As soon as the guard slides open the door, men in white t-shirts burst in, one firing a pistol directly at López’s head.
He has time to just turn his head toward the attackers and then falls with his first step away from them. The guards and officials all scatter, along with the other prisoner. The man with the pistol moves closer to the facedown López and empties his clip into his head.
Five men accompanying the shooter brandish knives at the cowering guards and one stabs the inert López repeatedly in the back with a long knife before handing the shooter a new clip. The shooter then proceeds to empty that entire clip into López’s head while the man with the long knife hacks at his ankles. Another man then comes and stabs López in the side.
All six attackers then exit through the same door they entered, even sliding it shut.
López had been arrested June 6, 2018 on money laundering and weapons charges by military police and an antidrug unit. His vehicle had a secret compartment holding the ledgers, cash, guns, a pair of grenades and jewelry.

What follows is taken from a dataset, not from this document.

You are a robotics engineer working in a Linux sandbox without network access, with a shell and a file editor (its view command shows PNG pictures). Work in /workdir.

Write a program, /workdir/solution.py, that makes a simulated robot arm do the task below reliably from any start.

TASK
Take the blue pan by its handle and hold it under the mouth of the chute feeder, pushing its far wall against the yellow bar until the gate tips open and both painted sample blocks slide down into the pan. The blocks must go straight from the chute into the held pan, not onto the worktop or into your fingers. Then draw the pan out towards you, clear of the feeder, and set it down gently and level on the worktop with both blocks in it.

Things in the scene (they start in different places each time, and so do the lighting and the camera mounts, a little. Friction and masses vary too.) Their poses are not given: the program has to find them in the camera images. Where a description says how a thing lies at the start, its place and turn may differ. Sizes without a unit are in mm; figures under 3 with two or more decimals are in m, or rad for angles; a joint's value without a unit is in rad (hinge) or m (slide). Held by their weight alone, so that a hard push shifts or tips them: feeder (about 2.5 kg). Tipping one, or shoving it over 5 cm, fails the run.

Several years ago, López faked his own death. Photographs circulated of López in a coffin. Local media have reported that he underwent cosmetic surgery to alter his appearance.
In June, Chajtur was in the Florida offices of the Drug Enforcement Administration. There was an open Justice Department investigation into López – also known as Meza Fúnes — and during that visit Chajtur said he was made aware that the DEA had written a letter to support an extradition request to the Honduran government.
López could have been a key witness at the Hernández trial. U.S. prosecutors put a Honduran detective on the stand who testified about the seizure of the ledgers. Chajtur said the existence of the ledgers hadn’t been made public in Honduras and it was only after U.S. authorities were tipped off and made a specific request to the Honduran government that their contents were shared.
Chajtur said Monday he doesn’t know if the extradition request was made to the Honduran government and kept quiet or if it hadn’t happened yet.
But it was made clear to him at that meeting “that the extradition request was going to come sooner rather than later.”
AP writer Claudia Torrens in New York contributed to this report.